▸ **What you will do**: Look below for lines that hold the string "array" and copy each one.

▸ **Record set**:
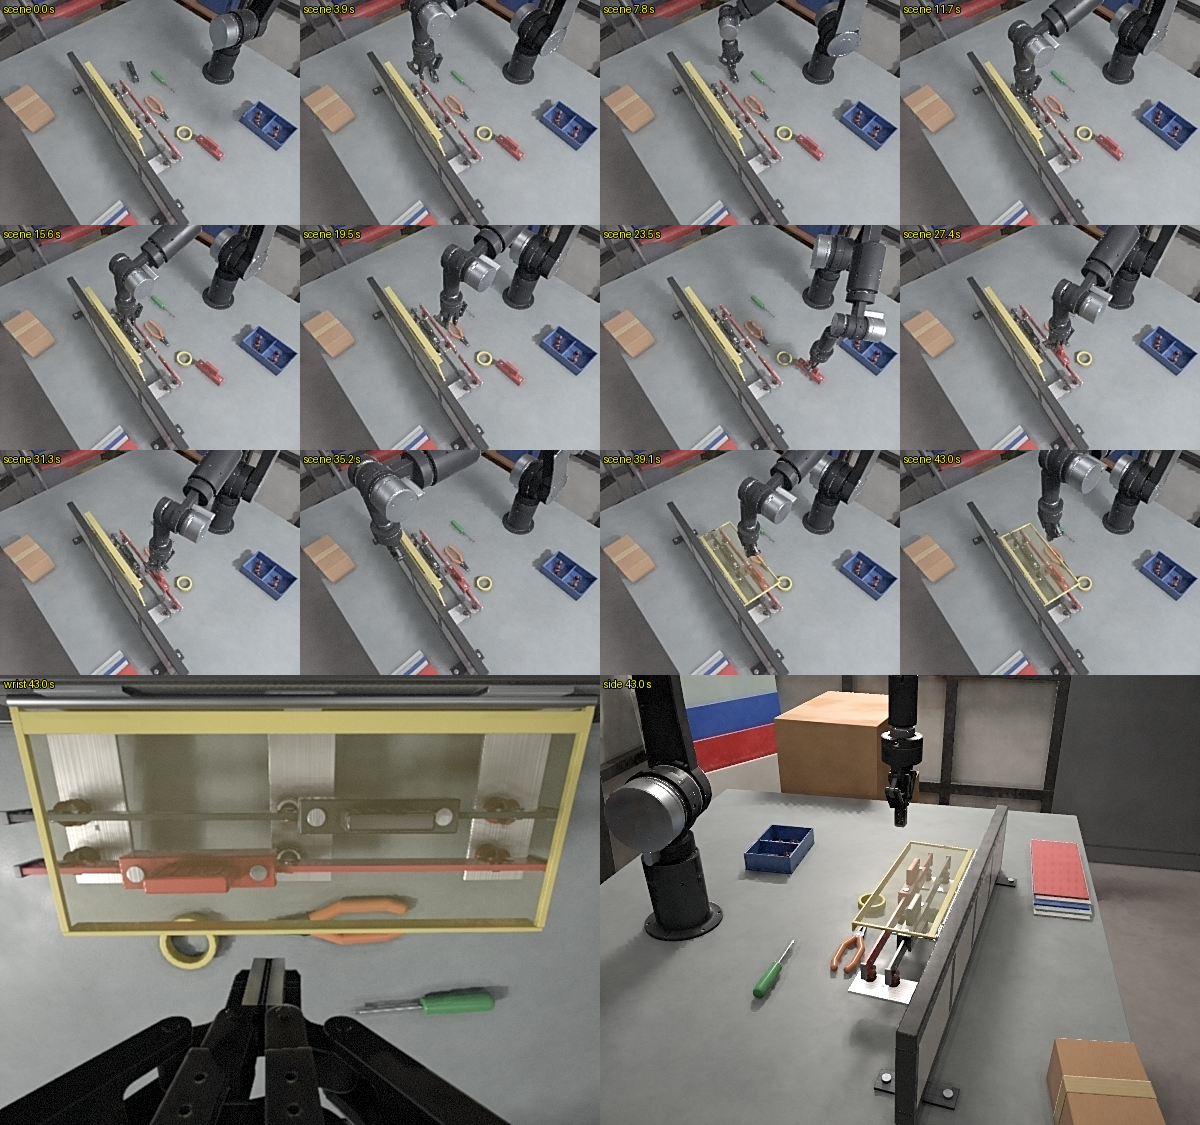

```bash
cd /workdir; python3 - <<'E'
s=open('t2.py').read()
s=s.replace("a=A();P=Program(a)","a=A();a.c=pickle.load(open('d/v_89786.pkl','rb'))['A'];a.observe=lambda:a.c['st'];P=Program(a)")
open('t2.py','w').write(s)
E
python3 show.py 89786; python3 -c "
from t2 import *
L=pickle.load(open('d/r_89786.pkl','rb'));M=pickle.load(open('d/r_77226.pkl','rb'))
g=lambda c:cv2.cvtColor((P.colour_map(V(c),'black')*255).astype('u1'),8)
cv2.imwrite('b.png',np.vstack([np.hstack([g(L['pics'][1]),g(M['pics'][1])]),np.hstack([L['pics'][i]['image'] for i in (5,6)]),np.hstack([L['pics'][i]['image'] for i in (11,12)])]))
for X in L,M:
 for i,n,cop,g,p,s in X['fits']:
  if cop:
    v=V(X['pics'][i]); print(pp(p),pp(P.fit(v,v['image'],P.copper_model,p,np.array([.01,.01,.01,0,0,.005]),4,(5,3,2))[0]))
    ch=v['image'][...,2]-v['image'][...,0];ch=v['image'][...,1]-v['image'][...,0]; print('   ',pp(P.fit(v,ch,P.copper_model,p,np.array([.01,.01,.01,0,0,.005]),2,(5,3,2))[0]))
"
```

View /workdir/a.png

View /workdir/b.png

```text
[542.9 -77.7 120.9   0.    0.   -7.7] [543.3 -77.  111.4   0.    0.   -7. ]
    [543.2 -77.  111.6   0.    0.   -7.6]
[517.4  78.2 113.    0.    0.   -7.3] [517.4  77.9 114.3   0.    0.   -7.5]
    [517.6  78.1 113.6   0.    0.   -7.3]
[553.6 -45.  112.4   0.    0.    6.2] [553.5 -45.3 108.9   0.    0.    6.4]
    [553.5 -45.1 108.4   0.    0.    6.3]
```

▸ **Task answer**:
    v=V(X['pics'][i]); print(pp(p),pp(P.fit(v,v['image'],P.copper_model,p,np.array([.01,.01,.01,0,0,.005]),4,(5,3,2))[0]))
    ch=v['image'][...,2]-v['image'][...,0];ch=v['image'][...,1]-v['image'][...,0]; print('   ',pp(P.fit(v,ch,P.copper_model,p,np.array([.01,.01,.01,0,0,.005]),2,(5,3,2))[0]))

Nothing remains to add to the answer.